On Nov. 27, the Wall Street Journal reported that United Air Cargo is beginning to ship Pfizer’s vaccine from sites in Kalamazoo, MI, and Puurs, Belgium. Pfizer has opted to perform its own distribution, sidestepping both the US military’s management of distribution (under Operation Warp Speed) as well as the contract let to McKesson Corporation, the US’ leading wholesaler-distributor, by the Centers for Disease Control and Prevention (CDC). Pfizer, according to multiple press reports, is also avoiding the use of active (powered) air freight containers that can ship pallets worth of drugs under temperature control. Rather, it has opted for case-level passive packaging, loaded with dry ice—perhaps to take advantage of the simplified next step in distribution, to move these cases from, say, an airport warehouse to multiple dispensing points. (Delivery of a pallet would necessitate breaking down the pallet to individual cases, along with potentially requiring repackaging.)

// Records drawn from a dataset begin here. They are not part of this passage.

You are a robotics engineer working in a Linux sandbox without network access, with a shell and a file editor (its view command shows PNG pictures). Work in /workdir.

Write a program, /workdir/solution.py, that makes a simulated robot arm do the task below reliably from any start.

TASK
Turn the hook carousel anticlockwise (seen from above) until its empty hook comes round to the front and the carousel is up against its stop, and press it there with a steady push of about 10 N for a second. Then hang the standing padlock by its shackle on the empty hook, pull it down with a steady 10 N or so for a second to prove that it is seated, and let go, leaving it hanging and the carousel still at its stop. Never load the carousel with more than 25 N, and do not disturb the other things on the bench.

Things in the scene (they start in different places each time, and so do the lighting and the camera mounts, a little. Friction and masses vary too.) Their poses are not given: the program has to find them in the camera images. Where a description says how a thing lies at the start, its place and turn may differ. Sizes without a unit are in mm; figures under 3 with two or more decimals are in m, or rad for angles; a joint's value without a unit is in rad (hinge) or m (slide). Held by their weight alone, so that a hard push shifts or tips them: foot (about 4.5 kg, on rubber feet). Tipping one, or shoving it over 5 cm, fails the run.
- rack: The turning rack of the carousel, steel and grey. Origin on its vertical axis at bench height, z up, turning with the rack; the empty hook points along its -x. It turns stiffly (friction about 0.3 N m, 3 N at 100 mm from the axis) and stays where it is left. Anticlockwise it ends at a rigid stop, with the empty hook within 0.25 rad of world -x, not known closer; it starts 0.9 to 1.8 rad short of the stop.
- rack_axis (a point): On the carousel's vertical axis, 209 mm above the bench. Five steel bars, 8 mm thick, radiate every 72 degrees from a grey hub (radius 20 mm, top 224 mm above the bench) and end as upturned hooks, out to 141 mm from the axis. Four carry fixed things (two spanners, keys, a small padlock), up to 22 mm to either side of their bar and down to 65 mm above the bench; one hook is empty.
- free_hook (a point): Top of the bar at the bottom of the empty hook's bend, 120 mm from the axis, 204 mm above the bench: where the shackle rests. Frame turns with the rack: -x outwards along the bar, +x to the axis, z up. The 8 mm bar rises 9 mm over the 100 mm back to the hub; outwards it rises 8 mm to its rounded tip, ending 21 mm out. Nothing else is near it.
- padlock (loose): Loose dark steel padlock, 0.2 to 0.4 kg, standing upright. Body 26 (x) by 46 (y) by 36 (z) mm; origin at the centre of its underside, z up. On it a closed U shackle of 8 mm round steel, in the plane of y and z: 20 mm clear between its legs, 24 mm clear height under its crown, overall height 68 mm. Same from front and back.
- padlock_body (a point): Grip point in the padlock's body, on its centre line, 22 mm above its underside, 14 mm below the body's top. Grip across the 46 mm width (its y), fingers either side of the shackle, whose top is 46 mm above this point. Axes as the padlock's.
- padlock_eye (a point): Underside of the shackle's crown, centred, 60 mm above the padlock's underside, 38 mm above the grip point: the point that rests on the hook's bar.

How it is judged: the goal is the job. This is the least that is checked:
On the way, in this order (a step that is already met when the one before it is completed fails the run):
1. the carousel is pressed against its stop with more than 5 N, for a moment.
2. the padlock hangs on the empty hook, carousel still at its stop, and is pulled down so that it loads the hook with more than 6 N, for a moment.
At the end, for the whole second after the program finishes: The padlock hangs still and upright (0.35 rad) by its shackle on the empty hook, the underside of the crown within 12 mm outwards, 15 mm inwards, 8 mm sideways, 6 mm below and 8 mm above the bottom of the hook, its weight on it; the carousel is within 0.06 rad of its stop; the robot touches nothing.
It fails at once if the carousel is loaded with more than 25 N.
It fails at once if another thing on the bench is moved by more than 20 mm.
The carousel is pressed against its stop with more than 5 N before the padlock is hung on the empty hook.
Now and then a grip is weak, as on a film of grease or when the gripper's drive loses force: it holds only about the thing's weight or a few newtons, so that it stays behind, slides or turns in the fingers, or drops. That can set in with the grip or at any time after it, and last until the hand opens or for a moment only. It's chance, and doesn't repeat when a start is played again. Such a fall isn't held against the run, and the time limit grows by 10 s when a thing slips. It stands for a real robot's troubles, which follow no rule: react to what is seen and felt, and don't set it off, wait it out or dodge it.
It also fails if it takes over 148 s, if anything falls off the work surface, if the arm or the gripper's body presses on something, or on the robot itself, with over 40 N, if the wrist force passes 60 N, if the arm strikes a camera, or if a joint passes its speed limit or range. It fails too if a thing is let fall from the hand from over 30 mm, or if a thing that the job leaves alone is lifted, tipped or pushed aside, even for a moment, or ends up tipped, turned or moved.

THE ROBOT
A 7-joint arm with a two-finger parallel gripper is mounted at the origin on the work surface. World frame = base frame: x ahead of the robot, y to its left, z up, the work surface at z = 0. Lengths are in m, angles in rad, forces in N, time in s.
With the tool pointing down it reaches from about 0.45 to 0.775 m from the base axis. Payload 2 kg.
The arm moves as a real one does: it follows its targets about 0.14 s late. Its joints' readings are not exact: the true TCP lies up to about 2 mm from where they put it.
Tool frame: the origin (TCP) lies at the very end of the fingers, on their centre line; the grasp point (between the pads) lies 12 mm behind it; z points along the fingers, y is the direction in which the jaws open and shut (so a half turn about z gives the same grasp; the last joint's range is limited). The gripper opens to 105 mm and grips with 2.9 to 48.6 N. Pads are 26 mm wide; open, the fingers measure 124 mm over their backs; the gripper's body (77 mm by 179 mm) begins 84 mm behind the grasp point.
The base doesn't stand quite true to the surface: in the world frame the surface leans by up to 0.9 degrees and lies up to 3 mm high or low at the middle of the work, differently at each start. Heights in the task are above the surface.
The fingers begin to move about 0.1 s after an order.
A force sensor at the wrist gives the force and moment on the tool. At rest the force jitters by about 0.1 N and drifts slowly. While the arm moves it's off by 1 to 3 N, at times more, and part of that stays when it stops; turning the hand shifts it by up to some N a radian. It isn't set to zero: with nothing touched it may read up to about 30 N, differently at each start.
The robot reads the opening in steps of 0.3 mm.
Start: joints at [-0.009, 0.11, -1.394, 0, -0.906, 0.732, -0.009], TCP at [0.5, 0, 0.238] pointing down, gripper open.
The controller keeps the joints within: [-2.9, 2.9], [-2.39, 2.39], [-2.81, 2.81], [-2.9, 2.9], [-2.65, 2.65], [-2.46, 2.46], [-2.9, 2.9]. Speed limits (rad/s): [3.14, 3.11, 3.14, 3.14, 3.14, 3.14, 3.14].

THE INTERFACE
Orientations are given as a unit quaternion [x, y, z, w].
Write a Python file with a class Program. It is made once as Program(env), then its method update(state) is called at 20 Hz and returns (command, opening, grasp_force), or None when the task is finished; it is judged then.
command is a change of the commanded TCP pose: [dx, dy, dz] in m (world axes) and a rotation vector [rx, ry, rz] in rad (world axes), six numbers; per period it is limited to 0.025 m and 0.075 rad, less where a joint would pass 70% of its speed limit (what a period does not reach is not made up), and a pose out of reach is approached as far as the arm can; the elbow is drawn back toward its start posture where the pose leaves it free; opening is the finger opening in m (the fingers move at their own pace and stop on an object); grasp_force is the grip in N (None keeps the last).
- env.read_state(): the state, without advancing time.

Pfizer’s vaccine requires storage at -70 °C (-94 °F); Moderna’s at -20°C (-4 °F); both are well below the conventional 2-8 °C (35.6-46.4 °F) setpoint for refrigerated pharmaceuticals.
United Air Cargo, according to the WSJ, has requested an exemption from an FAA requirement to limit the amount of dry ice on an aircraft; this limit exists because the carbon dioxide gas emitted from warming dry ice is a hazard to breathing. Wide-body aircrafts have a limit of 1,088 kg (2,399 lb) of dry ice typically, according to a DHL analysis, “Delivering Pandemic Resilience”; FAA will allow United to carry 6,804 kg (15,000 lb).
More to come
Depending on who’s counting, and the global location, there are well over 100 Covid-19 vaccines in development; and about a half-dozen in clinical trials expected to be reviewed by FDA for the US market. These include others based on mRNA; viral-vector vaccines; protein fragments (of the coronavirus); and deactivated coronavirus itself. Leading candidates include a viral vector type from AstraZeneca and Oxford University, and a similar one from Johnson & Johnson.
J&J received a $1 billion-contract from the US government for its 100 million doses of its vaccine, now in a Phase III trial. There are two potential advantages to the J&J route: a single dose (rather than the two required by Pfizer and Moderna); and 2-8 °C (35.6-46.4 °F) storage and shipping.
Luis Roman, global VP of delivery at J&J’s Janssen subsidiary, says the company is already well along in establishing manufacturing locations, warehousing and shipping for its vaccine. The vaccine is fill-finished at a Catalent facility in Wiley, IN, and Leiden, Netherlands; other “nodes,” as he puts it, are in the works. “We are leveraging the clinical capabilities of our logistics partners as we prepare for the commercial distribution,” he noted. The company has committed to 600 million dosages by the end of next year, with half of that committed to the US market. The current Phase III trial has 60,000 participants.
The 2-8 °C (35.6-46.4 °F) temperature requirement of the vaccine will allow the company to utilize standard containers and storage measures for refrigerated pharmaceuticals. In addition, the company is planning to track distribution with “real time location tags” on final packages (this implies use of RFID technology, although Roman would not confirm that).